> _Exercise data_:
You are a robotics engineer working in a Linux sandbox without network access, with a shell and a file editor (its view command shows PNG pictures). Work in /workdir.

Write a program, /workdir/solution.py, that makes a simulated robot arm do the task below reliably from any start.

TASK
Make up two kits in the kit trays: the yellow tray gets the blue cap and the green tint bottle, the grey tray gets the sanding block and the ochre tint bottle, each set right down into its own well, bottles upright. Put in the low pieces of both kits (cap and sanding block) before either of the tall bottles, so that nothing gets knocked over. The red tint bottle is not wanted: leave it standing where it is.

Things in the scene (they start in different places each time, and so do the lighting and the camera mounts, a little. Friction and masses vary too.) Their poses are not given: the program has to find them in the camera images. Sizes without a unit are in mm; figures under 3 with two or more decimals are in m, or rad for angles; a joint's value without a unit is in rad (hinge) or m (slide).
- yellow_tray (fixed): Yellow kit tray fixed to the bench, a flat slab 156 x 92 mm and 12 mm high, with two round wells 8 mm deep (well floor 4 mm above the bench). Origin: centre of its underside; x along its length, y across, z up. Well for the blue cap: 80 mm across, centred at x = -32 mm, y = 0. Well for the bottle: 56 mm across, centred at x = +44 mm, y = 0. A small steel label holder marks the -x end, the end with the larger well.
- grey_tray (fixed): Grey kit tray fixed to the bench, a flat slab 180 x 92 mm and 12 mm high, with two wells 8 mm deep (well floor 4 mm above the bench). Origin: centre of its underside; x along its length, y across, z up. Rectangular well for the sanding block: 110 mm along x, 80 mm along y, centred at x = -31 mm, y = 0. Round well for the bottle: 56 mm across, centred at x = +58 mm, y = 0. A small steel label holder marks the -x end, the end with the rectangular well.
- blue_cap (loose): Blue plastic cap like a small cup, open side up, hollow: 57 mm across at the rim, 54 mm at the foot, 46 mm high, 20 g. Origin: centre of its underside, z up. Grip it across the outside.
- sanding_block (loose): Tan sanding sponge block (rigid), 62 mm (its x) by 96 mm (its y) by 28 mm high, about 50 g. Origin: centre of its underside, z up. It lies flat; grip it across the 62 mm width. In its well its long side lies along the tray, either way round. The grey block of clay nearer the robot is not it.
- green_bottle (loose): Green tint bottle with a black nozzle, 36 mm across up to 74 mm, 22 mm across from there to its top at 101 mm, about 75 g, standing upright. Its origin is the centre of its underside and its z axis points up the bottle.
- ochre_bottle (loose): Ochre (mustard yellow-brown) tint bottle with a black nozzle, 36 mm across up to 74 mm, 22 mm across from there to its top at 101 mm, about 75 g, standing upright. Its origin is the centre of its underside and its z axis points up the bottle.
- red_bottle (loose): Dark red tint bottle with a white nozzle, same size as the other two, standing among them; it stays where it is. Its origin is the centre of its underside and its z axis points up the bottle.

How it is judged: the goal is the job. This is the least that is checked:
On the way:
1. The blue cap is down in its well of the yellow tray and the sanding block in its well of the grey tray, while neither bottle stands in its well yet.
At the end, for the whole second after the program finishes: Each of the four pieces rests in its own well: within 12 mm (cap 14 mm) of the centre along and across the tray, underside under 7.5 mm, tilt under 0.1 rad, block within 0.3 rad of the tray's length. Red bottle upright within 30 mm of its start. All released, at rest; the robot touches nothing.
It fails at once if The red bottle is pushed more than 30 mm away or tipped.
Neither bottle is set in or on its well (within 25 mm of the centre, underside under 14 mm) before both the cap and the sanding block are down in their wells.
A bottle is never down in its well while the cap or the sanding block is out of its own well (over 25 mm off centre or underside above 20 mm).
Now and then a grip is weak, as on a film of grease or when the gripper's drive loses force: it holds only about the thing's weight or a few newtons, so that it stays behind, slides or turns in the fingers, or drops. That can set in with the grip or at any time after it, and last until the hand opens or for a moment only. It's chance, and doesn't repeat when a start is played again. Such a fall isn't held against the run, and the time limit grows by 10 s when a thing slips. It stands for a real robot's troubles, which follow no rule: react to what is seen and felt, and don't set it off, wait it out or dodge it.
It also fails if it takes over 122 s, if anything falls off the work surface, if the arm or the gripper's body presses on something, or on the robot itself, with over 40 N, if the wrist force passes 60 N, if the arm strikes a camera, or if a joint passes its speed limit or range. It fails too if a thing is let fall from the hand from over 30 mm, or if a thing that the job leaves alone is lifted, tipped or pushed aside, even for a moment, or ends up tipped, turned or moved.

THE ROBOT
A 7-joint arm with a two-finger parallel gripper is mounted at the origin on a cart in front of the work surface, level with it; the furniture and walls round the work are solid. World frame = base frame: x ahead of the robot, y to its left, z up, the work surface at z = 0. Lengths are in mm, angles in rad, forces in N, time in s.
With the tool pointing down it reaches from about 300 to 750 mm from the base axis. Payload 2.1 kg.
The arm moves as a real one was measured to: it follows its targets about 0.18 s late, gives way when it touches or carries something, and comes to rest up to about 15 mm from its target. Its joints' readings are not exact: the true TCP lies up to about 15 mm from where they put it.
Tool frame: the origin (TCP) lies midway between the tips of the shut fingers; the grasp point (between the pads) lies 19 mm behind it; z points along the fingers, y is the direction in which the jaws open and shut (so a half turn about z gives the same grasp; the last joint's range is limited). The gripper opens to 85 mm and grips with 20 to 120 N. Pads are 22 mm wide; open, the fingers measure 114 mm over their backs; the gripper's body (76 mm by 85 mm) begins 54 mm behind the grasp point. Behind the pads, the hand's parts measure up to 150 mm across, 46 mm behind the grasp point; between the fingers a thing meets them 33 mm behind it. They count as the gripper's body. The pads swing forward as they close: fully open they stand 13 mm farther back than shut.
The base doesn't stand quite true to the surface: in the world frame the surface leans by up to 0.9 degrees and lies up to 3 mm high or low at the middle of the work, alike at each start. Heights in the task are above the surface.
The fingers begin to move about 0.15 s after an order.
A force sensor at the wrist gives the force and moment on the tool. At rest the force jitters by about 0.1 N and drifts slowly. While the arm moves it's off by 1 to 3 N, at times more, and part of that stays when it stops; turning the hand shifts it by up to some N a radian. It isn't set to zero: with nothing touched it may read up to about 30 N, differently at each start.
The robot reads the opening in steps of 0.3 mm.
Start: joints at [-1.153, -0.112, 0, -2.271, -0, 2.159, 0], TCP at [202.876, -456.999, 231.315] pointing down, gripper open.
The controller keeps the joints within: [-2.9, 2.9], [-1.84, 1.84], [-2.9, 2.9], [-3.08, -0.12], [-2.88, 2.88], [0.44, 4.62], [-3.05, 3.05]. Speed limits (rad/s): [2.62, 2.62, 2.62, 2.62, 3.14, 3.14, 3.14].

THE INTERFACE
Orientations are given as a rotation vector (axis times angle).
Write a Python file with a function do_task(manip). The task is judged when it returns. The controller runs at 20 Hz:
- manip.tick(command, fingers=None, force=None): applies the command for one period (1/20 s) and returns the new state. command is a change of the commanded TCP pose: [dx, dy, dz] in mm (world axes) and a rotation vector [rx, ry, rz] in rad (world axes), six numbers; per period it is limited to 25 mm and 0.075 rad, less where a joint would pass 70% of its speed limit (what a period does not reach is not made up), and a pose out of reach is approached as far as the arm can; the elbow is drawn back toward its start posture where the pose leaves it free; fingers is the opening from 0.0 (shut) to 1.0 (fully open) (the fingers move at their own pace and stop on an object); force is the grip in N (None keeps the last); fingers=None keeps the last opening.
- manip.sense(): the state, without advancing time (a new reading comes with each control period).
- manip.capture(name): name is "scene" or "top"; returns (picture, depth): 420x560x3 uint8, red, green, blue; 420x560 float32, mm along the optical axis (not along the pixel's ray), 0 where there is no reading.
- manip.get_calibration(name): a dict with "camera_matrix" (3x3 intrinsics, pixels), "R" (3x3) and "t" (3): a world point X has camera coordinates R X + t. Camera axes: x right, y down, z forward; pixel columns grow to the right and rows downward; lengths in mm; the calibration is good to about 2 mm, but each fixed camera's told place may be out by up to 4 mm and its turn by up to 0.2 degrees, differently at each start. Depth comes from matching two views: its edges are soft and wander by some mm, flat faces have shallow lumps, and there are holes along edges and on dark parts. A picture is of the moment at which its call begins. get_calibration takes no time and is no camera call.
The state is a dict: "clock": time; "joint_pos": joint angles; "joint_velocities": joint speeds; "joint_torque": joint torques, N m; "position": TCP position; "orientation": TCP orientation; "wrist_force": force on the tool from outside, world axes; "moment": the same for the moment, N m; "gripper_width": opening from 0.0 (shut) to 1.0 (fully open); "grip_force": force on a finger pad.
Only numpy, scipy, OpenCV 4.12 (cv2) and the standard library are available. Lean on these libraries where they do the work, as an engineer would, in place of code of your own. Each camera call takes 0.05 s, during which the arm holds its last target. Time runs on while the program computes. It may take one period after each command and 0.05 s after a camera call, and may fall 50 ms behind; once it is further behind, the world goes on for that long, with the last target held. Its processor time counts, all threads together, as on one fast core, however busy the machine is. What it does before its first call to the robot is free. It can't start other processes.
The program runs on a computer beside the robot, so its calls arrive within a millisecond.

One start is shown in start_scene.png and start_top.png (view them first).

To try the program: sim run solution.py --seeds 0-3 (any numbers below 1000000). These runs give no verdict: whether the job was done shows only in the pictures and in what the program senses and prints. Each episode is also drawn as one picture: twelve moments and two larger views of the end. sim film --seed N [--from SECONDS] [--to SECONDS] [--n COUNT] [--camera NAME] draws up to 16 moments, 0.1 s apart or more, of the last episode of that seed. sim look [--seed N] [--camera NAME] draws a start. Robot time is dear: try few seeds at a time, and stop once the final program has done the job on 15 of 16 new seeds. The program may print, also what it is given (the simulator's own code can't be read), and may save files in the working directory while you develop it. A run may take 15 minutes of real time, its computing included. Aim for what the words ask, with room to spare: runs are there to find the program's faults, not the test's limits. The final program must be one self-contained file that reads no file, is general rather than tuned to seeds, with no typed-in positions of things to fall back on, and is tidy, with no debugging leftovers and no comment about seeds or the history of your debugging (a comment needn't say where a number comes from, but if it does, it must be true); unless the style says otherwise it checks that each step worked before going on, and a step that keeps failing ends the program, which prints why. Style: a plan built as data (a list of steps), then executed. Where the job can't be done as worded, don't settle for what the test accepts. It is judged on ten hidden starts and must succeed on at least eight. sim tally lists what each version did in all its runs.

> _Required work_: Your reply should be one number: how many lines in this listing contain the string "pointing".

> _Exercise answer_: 2